To run the game, you iterate through all active timelines and perform one frame's worth of actions from each of them in lockstep. No need for parallel processing.
I have played this game before. I don't necessarily think parallel processing is the way to go. You have shared objects in the game (levers, boxes, elevators, etc) that will need to be shared between processes, possibly with every delta, thereby reducing the effectiveness of the parallelism.
I would personally just keep a list of actions, then for each subsequent iteration start interleaving them together. For example, if the list is in the format of <[iteration.action]> then the 3rd time thru would execute actions 1.1, 2.1, 3.1, 1.2, 2.2, 3.3, etc.
After briefly glossing over the description, I think you have the right idea, I would have a state object that holds the state data, and place this into a linked list...I don't think you need parallel threads...
as far as the graphics API, I have only used opengl, and can say that it is pretty powerful and has a good C / C++ API, opengl would also be more cross platform as you can use the messa library on *Nix computers.
A very interesting game idea. I think you are right that parrellel computing would be benefical to this design, but no more then any other high resource program.
The question is a bit ambigous. I see that you are going to write this in C++ but what OS are you coding it for? Do you intend on it being cross platform and what kind of graphics would you like, ie 3D, 2D, high end, web based.
So basically we need a lot more information.
Parallel processing isn't the answer. You should simply "record" the players actions then play them back for the "previous actions"

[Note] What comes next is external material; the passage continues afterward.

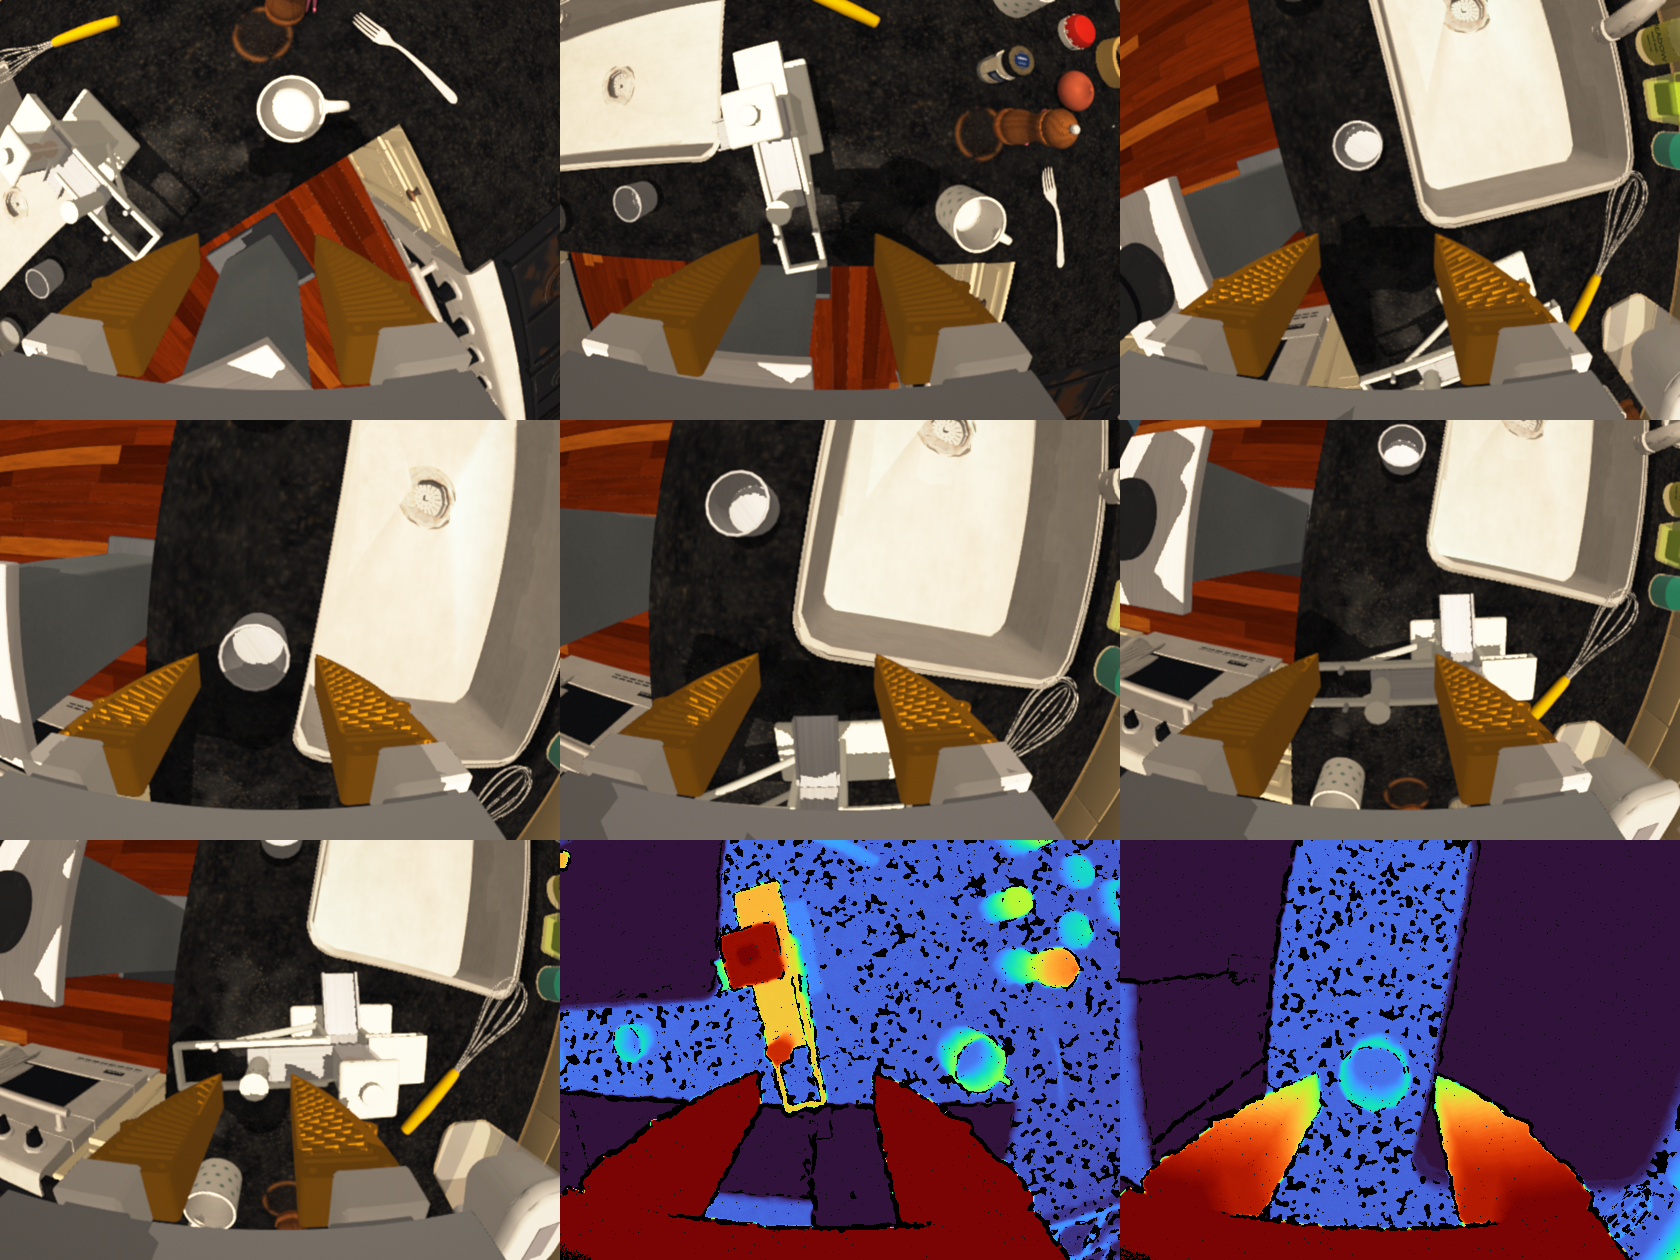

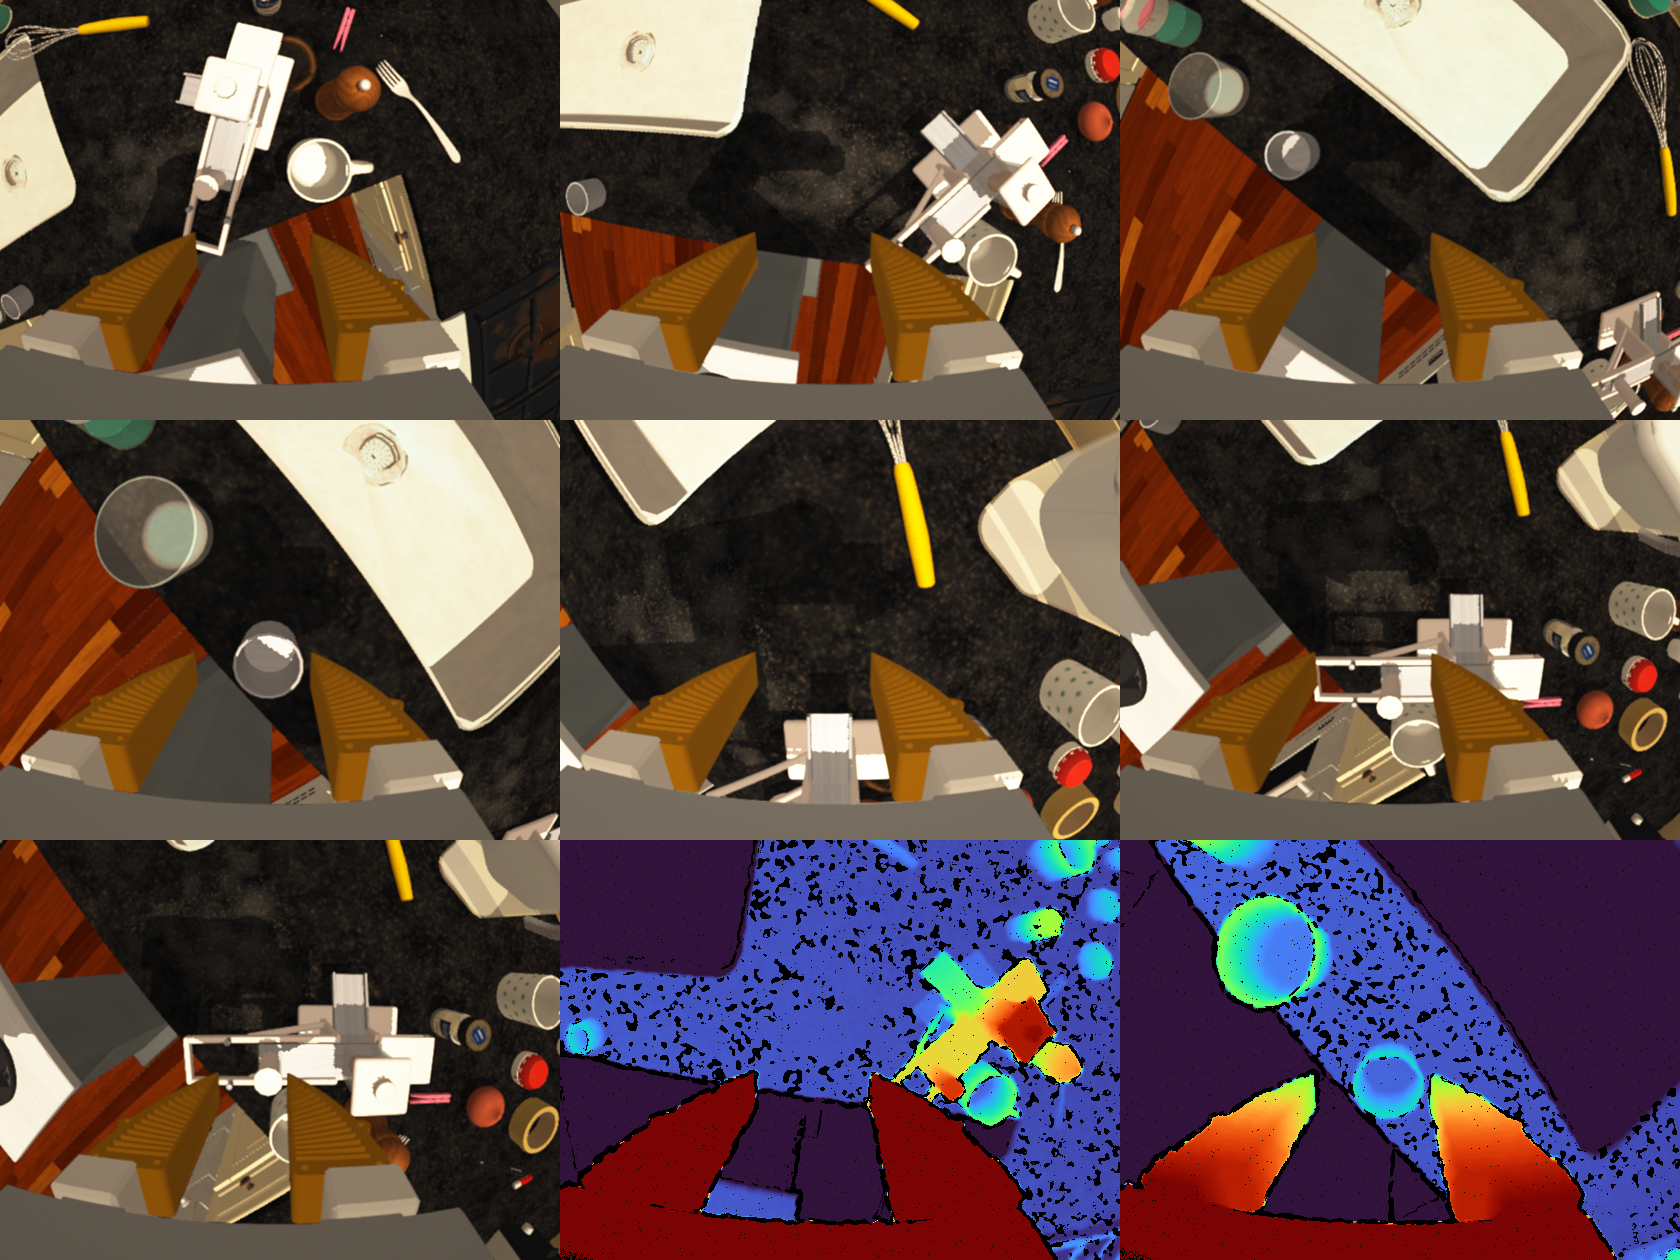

So you create a vector (singly linked list) of vectors that holds the actions. Simply store the frame number that the action was taken (or the delta) and complete that action on the "dummy bot" that represents the player during that particular instance. You simply loop through the states and trigger them one after another.
You get a side effect of easily "breaking" the game when a state paradox happens simply because the next action fails.
Unless you're desperate to use C++ for your own education, you should definitely look at XNA for your game & graphics framework (it uses C#). It's completely free, it does a lot of things for you, and soon you'll be able to sell your game on Xbox Live.
To answer your main question, nothing that you can already do in Flash would ever need to use more than one thread. Just store a list of positions in an array and loop through with a different offset for each robot.